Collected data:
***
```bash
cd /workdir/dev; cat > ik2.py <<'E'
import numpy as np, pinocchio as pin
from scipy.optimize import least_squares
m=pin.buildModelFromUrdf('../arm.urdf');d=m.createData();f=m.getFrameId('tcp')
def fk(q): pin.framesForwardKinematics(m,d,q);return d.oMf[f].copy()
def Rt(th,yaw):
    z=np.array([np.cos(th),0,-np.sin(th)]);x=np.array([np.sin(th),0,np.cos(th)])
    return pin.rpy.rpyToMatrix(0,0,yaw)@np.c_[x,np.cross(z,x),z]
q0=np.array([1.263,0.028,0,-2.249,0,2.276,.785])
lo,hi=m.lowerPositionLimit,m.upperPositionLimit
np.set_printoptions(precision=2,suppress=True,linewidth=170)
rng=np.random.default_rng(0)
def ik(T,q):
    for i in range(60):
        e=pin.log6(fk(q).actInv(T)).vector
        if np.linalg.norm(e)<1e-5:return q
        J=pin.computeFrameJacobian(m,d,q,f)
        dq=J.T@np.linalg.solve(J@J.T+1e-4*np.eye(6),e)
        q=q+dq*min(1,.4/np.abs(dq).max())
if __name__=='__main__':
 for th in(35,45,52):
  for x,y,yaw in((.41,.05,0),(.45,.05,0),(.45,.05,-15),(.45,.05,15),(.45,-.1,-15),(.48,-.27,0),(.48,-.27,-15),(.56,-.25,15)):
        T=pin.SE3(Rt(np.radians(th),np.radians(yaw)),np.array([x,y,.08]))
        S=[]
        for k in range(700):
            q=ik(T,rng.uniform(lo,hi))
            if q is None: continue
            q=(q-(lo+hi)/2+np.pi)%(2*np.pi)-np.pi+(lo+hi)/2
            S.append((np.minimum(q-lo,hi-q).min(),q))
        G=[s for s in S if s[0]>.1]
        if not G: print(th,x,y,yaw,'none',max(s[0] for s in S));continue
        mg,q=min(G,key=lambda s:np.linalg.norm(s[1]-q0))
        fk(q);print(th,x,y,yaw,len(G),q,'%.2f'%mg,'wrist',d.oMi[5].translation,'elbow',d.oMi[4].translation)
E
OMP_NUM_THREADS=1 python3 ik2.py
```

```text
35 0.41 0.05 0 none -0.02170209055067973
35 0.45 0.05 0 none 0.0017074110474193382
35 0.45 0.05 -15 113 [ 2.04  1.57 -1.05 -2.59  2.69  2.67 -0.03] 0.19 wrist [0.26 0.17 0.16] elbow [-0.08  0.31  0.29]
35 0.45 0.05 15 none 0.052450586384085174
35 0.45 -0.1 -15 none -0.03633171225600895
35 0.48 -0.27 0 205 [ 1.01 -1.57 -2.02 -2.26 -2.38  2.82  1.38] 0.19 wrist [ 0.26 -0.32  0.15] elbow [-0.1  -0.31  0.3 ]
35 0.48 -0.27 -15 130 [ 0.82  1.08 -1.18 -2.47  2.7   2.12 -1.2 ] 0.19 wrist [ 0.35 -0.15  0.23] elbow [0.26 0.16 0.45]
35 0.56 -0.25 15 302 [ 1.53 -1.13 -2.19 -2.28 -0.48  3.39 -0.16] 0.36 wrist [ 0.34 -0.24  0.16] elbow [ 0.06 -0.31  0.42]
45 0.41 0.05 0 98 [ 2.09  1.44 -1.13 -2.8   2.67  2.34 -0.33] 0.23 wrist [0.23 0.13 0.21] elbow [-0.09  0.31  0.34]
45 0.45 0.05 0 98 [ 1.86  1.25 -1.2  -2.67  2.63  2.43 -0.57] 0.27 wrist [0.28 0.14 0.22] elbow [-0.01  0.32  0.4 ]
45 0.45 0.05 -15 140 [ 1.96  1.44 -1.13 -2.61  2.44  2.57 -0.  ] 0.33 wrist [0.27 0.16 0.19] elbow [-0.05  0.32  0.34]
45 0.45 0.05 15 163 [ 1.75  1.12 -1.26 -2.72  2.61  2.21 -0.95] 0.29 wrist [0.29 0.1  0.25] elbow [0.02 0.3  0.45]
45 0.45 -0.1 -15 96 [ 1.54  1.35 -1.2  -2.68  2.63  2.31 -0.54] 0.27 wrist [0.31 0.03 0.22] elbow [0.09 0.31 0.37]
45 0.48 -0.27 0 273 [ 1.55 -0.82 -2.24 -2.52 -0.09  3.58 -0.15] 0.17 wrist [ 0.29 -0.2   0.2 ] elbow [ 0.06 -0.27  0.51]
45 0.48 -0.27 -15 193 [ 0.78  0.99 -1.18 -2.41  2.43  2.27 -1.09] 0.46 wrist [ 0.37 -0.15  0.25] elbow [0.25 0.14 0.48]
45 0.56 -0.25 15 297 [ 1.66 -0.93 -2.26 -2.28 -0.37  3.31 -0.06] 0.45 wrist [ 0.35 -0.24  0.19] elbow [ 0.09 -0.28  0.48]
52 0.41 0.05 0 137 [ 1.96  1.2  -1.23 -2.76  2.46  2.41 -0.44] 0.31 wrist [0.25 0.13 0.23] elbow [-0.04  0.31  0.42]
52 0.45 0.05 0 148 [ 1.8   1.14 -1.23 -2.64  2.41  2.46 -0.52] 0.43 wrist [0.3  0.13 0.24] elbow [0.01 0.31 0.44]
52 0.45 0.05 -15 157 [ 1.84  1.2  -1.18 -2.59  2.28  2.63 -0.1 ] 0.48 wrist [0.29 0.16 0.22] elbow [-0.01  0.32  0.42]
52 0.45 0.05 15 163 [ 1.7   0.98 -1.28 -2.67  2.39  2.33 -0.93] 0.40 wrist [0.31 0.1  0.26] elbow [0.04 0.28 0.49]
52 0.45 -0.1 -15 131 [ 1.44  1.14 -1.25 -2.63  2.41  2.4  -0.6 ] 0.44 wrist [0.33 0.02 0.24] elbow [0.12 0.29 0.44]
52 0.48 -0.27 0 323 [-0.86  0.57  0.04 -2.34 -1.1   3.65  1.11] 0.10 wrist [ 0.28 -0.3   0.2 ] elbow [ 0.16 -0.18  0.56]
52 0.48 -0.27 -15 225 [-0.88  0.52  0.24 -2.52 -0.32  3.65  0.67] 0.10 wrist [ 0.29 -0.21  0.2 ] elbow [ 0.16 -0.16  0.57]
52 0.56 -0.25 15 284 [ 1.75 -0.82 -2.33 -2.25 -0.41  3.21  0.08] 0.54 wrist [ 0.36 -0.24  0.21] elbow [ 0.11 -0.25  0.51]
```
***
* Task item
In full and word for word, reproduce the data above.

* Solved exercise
```bash
cd /workdir/dev; cat > ik2.py <<'E'
import numpy as np, pinocchio as pin
from scipy.optimize import least_squares
m=pin.buildModelFromUrdf('../arm.urdf');d=m.createData();f=m.getFrameId('tcp')
def fk(q): pin.framesForwardKinematics(m,d,q);return d.oMf[f].copy()
def Rt(th,yaw):
    z=np.array([np.cos(th),0,-np.sin(th)]);x=np.array([np.sin(th),0,np.cos(th)])
    return pin.rpy.rpyToMatrix(0,0,yaw)@np.c_[x,np.cross(z,x),z]
q0=np.array([1.263,0.028,0,-2.249,0,2.276,.785])
lo,hi=m.lowerPositionLimit,m.upperPositionLimit
np.set_printoptions(precision=2,suppress=True,linewidth=170)
rng=np.random.default_rng(0)
def ik(T,q):
    for i in range(60):
        e=pin.log6(fk(q).actInv(T)).vector
        if np.linalg.norm(e)<1e-5:return q
        J=pin.computeFrameJacobian(m,d,q,f)
        dq=J.T@np.linalg.solve(J@J.T+1e-4*np.eye(6),e)
        q=q+dq*min(1,.4/np.abs(dq).max())
if __name__=='__main__':
 for th in(35,45,52):
  for x,y,yaw in((.41,.05,0),(.45,.05,0),(.45,.05,-15),(.45,.05,15),(.45,-.1,-15),(.48,-.27,0),(.48,-.27,-15),(.56,-.25,15)):
        T=pin.SE3(Rt(np.radians(th),np.radians(yaw)),np.array([x,y,.08]))
        S=[]
        for k in range(700):
            q=ik(T,rng.uniform(lo,hi))
            if q is None: continue
            q=(q-(lo+hi)/2+np.pi)%(2*np.pi)-np.pi+(lo+hi)/2
            S.append((np.minimum(q-lo,hi-q).min(),q))
        G=[s for s in S if s[0]>.1]
        if not G: print(th,x,y,yaw,'none',max(s[0] for s in S));continue
        mg,q=min(G,key=lambda s:np.linalg.norm(s[1]-q0))
        fk(q);print(th,x,y,yaw,len(G),q,'%.2f'%mg,'wrist',d.oMi[5].translation,'elbow',d.oMi[4].translation)
E
OMP_NUM_THREADS=1 python3 ik2.py
```

```text
35 0.41 0.05 0 none -0.02170209055067973
35 0.45 0.05 0 none 0.0017074110474193382
35 0.45 0.05 -15 113 [ 2.04  1.57 -1.05 -2.59  2.69  2.67 -0.03] 0.19 wrist [0.26 0.17 0.16] elbow [-0.08  0.31  0.29]
35 0.45 0.05 15 none 0.052450586384085174
35 0.45 -0.1 -15 none -0.03633171225600895
35 0.48 -0.27 0 205 [ 1.01 -1.57 -2.02 -2.26 -2.38  2.82  1.38] 0.19 wrist [ 0.26 -0.32  0.15] elbow [-0.1  -0.31  0.3 ]
35 0.48 -0.27 -15 130 [ 0.82  1.08 -1.18 -2.47  2.7   2.12 -1.2 ] 0.19 wrist [ 0.35 -0.15  0.23] elbow [0.26 0.16 0.45]
35 0.56 -0.25 15 302 [ 1.53 -1.13 -2.19 -2.28 -0.48  3.39 -0.16] 0.36 wrist [ 0.34 -0.24  0.16] elbow [ 0.06 -0.31  0.42]
45 0.41 0.05 0 98 [ 2.09  1.44 -1.13 -2.8   2.67  2.34 -0.33] 0.23 wrist [0.23 0.13 0.21] elbow [-0.09  0.31  0.34]
45 0.45 0.05 0 98 [ 1.86  1.25 -1.2  -2.67  2.63  2.43 -0.57] 0.27 wrist [0.28 0.14 0.22] elbow [-0.01  0.32  0.4 ]
45 0.45 0.05 -15 140 [ 1.96  1.44 -1.13 -2.61  2.44  2.57 -0.  ] 0.33 wrist [0.27 0.16 0.19] elbow [-0.05  0.32  0.34]
45 0.45 0.05 15 163 [ 1.75  1.12 -1.26 -2.72  2.61  2.21 -0.95] 0.29 wrist [0.29 0.1  0.25] elbow [0.02 0.3  0.45]
45 0.45 -0.1 -15 96 [ 1.54  1.35 -1.2  -2.68  2.63  2.31 -0.54] 0.27 wrist [0.31 0.03 0.22] elbow [0.09 0.31 0.37]
45 0.48 -0.27 0 273 [ 1.55 -0.82 -2.24 -2.52 -0.09  3.58 -0.15] 0.17 wrist [ 0.29 -0.2   0.2 ] elbow [ 0.06 -0.27  0.51]
45 0.48 -0.27 -15 193 [ 0.78  0.99 -1.18 -2.41  2.43  2.27 -1.09] 0.46 wrist [ 0.37 -0.15  0.25] elbow [0.25 0.14 0.48]
45 0.56 -0.25 15 297 [ 1.66 -0.93 -2.26 -2.28 -0.37  3.31 -0.06] 0.45 wrist [ 0.35 -0.24  0.19] elbow [ 0.09 -0.28  0.48]
52 0.41 0.05 0 137 [ 1.96  1.2  -1.23 -2.76  2.46  2.41 -0.44] 0.31 wrist [0.25 0.13 0.23] elbow [-0.04  0.31  0.42]
52 0.45 0.05 0 148 [ 1.8   1.14 -1.23 -2.64  2.41  2.46 -0.52] 0.43 wrist [0.3  0.13 0.24] elbow [0.01 0.31 0.44]
52 0.45 0.05 -15 157 [ 1.84  1.2  -1.18 -2.59  2.28  2.63 -0.1 ] 0.48 wrist [0.29 0.16 0.22] elbow [-0.01  0.32  0.42]
52 0.45 0.05 15 163 [ 1.7   0.98 -1.28 -2.67  2.39  2.33 -0.93] 0.40 wrist [0.31 0.1  0.26] elbow [0.04 0.28 0.49]
52 0.45 -0.1 -15 131 [ 1.44  1.14 -1.25 -2.63  2.41  2.4  -0.6 ] 0.44 wrist [0.33 0.02 0.24] elbow [0.12 0.29 0.44]
52 0.48 -0.27 0 323 [-0.86  0.57  0.04 -2.34 -1.1   3.65  1.11] 0.10 wrist [ 0.28 -0.3   0.2 ] elbow [ 0.16 -0.18  0.56]
52 0.48 -0.27 -15 225 [-0.88  0.52  0.24 -2.52 -0.32  3.65  0.67] 0.10 wrist [ 0.29 -0.21  0.2 ] elbow [ 0.16 -0.16  0.57]
52 0.56 -0.25 15 284 [ 1.75 -0.82 -2.33 -2.25 -0.41  3.21  0.08] 0.54 wrist [ 0.36 -0.24  0.21] elbow [ 0.11 -0.25  0.51]
```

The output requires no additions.